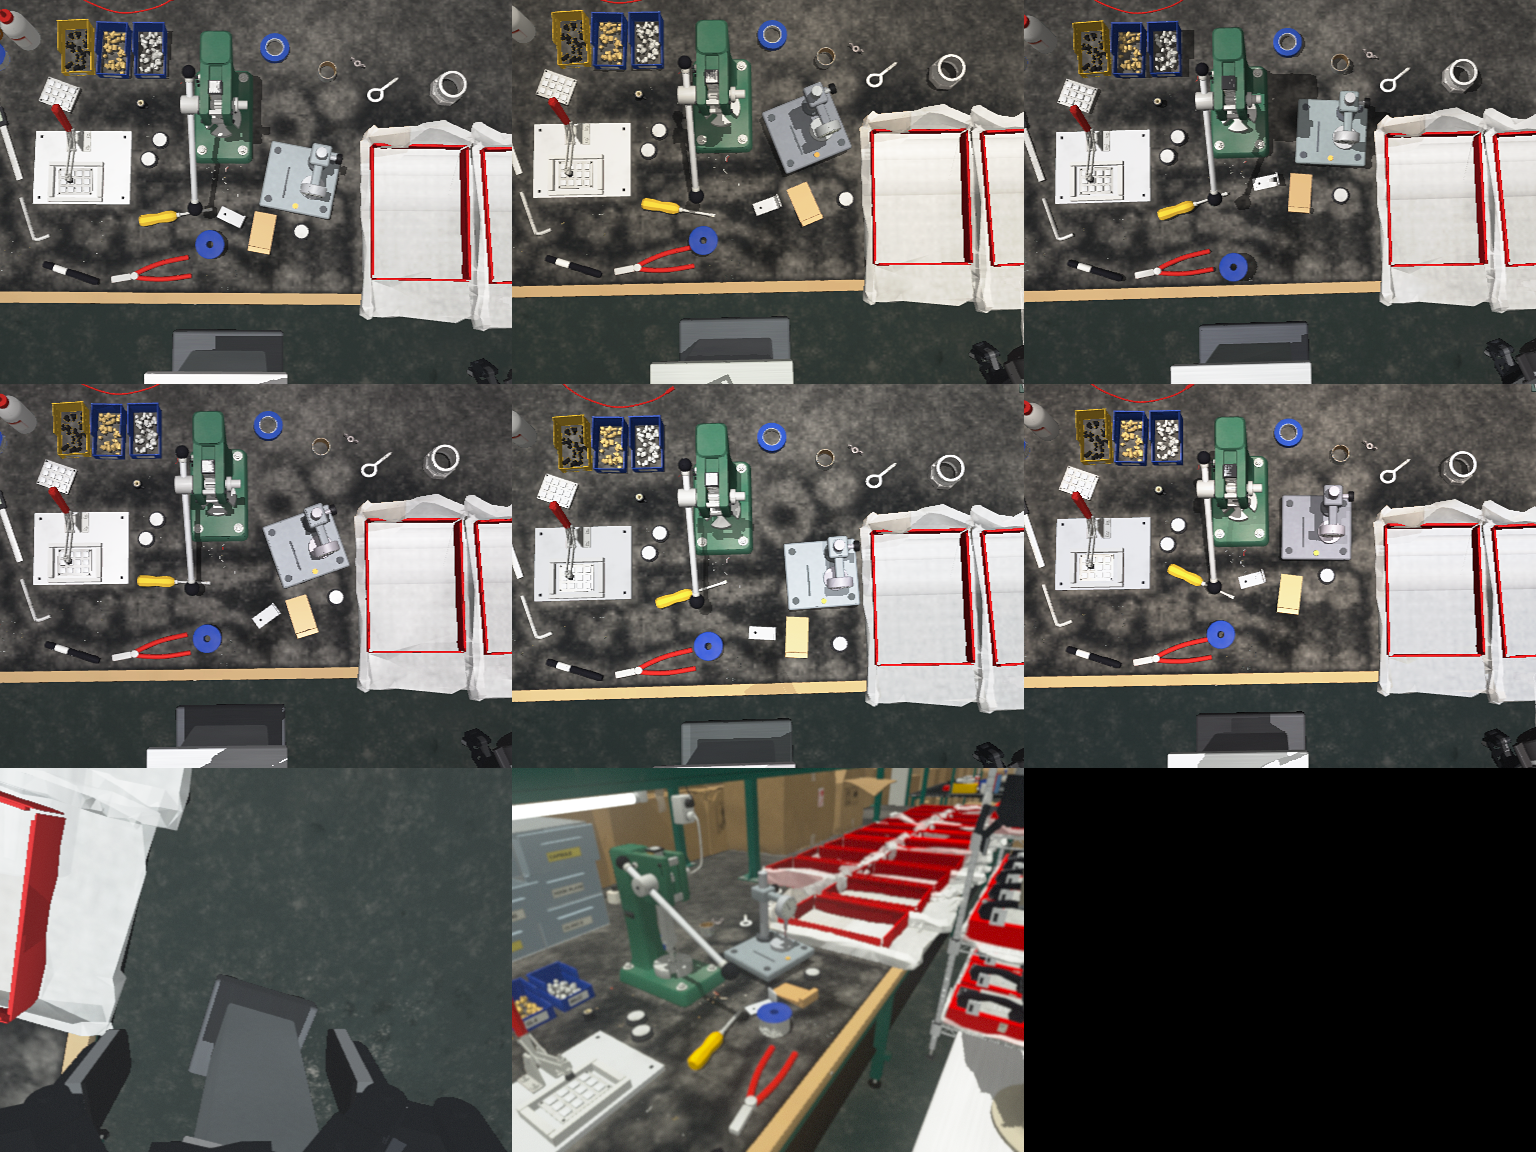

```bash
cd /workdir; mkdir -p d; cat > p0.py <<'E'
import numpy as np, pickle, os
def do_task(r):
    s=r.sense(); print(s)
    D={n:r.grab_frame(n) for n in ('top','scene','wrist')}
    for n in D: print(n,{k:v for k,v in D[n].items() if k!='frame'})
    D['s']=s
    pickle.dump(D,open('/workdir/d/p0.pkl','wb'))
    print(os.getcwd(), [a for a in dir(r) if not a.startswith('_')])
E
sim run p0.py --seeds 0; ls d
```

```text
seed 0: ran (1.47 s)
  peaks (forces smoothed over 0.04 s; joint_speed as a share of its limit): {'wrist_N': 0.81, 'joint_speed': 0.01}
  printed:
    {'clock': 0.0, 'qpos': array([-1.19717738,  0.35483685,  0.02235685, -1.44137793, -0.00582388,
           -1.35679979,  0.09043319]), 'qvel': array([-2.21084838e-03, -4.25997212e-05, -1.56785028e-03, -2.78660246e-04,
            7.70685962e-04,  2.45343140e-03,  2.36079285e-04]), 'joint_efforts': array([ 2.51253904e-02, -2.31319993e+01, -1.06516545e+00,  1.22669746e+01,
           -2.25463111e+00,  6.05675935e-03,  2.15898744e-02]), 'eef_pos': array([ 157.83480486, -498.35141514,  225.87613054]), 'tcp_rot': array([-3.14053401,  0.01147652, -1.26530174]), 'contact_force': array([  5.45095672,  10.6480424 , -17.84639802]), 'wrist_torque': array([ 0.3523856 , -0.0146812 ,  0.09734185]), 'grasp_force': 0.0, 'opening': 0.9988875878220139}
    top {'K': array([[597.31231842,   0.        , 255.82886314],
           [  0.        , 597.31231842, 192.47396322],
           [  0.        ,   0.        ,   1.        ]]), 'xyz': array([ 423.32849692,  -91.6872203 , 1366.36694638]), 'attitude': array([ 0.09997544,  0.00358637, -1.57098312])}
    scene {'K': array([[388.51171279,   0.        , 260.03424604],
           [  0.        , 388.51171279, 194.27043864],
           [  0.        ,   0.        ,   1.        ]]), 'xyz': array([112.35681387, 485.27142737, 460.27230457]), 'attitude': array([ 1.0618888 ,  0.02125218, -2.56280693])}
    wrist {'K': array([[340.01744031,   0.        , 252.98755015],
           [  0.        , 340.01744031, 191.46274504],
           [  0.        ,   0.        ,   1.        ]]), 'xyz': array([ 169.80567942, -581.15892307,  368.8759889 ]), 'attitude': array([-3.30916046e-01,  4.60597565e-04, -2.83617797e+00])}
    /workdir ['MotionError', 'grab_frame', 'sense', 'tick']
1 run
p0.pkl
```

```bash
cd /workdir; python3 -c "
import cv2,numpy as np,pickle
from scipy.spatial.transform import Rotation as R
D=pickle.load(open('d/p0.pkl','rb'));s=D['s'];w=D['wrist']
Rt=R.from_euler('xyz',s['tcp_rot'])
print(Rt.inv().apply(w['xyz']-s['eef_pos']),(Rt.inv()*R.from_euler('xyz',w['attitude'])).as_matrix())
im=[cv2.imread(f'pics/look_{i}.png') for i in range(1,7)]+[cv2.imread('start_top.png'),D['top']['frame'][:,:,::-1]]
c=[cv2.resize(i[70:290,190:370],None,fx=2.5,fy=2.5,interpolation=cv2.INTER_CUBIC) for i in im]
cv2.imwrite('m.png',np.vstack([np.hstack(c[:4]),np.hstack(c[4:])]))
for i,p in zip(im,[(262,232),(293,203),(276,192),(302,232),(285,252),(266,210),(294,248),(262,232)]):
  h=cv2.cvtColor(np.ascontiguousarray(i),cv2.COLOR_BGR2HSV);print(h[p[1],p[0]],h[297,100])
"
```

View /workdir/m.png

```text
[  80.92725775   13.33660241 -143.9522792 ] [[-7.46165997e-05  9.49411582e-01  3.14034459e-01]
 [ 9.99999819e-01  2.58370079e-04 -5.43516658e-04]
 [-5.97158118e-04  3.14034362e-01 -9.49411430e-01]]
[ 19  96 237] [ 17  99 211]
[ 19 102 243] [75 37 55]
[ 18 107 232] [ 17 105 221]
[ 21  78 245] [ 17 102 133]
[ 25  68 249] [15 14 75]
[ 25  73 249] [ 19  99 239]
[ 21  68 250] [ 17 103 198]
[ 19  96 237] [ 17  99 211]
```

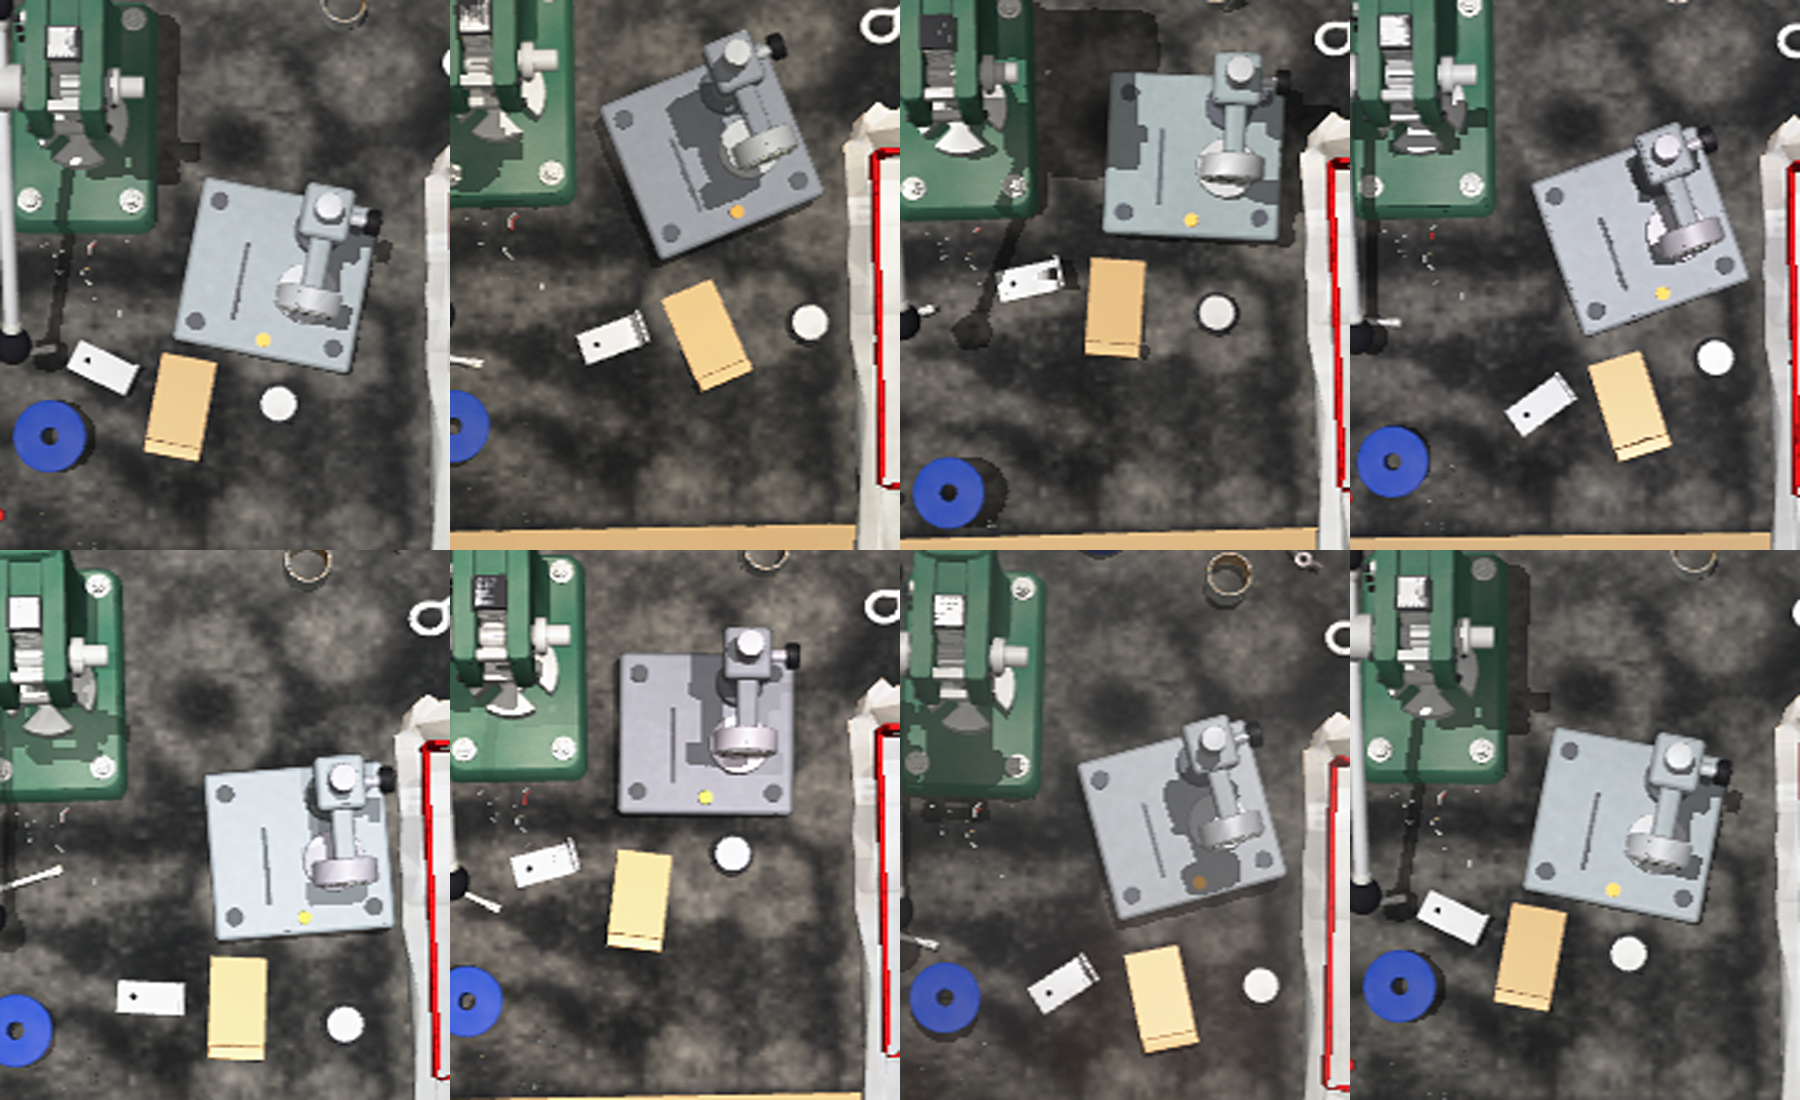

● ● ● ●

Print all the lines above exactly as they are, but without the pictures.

```bash
cd /workdir; mkdir -p d; cat > p0.py <<'E'
import numpy as np, pickle, os
def do_task(r):
    s=r.sense(); print(s)
    D={n:r.grab_frame(n) for n in ('top','scene','wrist')}
    for n in D: print(n,{k:v for k,v in D[n].items() if k!='frame'})
    D['s']=s
    pickle.dump(D,open('/workdir/d/p0.pkl','wb'))
    print(os.getcwd(), [a for a in dir(r) if not a.startswith('_')])
E
sim run p0.py --seeds 0; ls d
```

```text
seed 0: ran (1.47 s)
  peaks (forces smoothed over 0.04 s; joint_speed as a share of its limit): {'wrist_N': 0.81, 'joint_speed': 0.01}
  printed:
    {'clock': 0.0, 'qpos': array([-1.19717738,  0.35483685,  0.02235685, -1.44137793, -0.00582388,
           -1.35679979,  0.09043319]), 'qvel': array([-2.21084838e-03, -4.25997212e-05, -1.56785028e-03, -2.78660246e-04,
            7.70685962e-04,  2.45343140e-03,  2.36079285e-04]), 'joint_efforts': array([ 2.51253904e-02, -2.31319993e+01, -1.06516545e+00,  1.22669746e+01,
           -2.25463111e+00,  6.05675935e-03,  2.15898744e-02]), 'eef_pos': array([ 157.83480486, -498.35141514,  225.87613054]), 'tcp_rot': array([-3.14053401,  0.01147652, -1.26530174]), 'contact_force': array([  5.45095672,  10.6480424 , -17.84639802]), 'wrist_torque': array([ 0.3523856 , -0.0146812 ,  0.09734185]), 'grasp_force': 0.0, 'opening': 0.9988875878220139}
    top {'K': array([[597.31231842,   0.        , 255.82886314],
           [  0.        , 597.31231842, 192.47396322],
           [  0.        ,   0.        ,   1.        ]]), 'xyz': array([ 423.32849692,  -91.6872203 , 1366.36694638]), 'attitude': array([ 0.09997544,  0.00358637, -1.57098312])}
    scene {'K': array([[388.51171279,   0.        , 260.03424604],
           [  0.        , 388.51171279, 194.27043864],
           [  0.        ,   0.        ,   1.        ]]), 'xyz': array([112.35681387, 485.27142737, 460.27230457]), 'attitude': array([ 1.0618888 ,  0.02125218, -2.56280693])}
    wrist {'K': array([[340.01744031,   0.        , 252.98755015],
           [  0.        , 340.01744031, 191.46274504],
           [  0.        ,   0.        ,   1.        ]]), 'xyz': array([ 169.80567942, -581.15892307,  368.8759889 ]), 'attitude': array([-3.30916046e-01,  4.60597565e-04, -2.83617797e+00])}
    /workdir ['MotionError', 'grab_frame', 'sense', 'tick']
1 run
p0.pkl
```

```bash
cd /workdir; python3 -c "
import cv2,numpy as np,pickle
from scipy.spatial.transform import Rotation as R
D=pickle.load(open('d/p0.pkl','rb'));s=D['s'];w=D['wrist']
Rt=R.from_euler('xyz',s['tcp_rot'])
print(Rt.inv().apply(w['xyz']-s['eef_pos']),(Rt.inv()*R.from_euler('xyz',w['attitude'])).as_matrix())
im=[cv2.imread(f'pics/look_{i}.png') for i in range(1,7)]+[cv2.imread('start_top.png'),D['top']['frame'][:,:,::-1]]
c=[cv2.resize(i[70:290,190:370],None,fx=2.5,fy=2.5,interpolation=cv2.INTER_CUBIC) for i in im]
cv2.imwrite('m.png',np.vstack([np.hstack(c[:4]),np.hstack(c[4:])]))
for i,p in zip(im,[(262,232),(293,203),(276,192),(302,232),(285,252),(266,210),(294,248),(262,232)]):
  h=cv2.cvtColor(np.ascontiguousarray(i),cv2.COLOR_BGR2HSV);print(h[p[1],p[0]],h[297,100])
"
```

View /workdir/m.png

```text
[  80.92725775   13.33660241 -143.9522792 ] [[-7.46165997e-05  9.49411582e-01  3.14034459e-01]
 [ 9.99999819e-01  2.58370079e-04 -5.43516658e-04]
 [-5.97158118e-04  3.14034362e-01 -9.49411430e-01]]
[ 19  96 237] [ 17  99 211]
[ 19 102 243] [75 37 55]
[ 18 107 232] [ 17 105 221]
[ 21  78 245] [ 17 102 133]
[ 25  68 249] [15 14 75]
[ 25  73 249] [ 19  99 239]
[ 21  68 250] [ 17 103 198]
[ 19  96 237] [ 17  99 211]
```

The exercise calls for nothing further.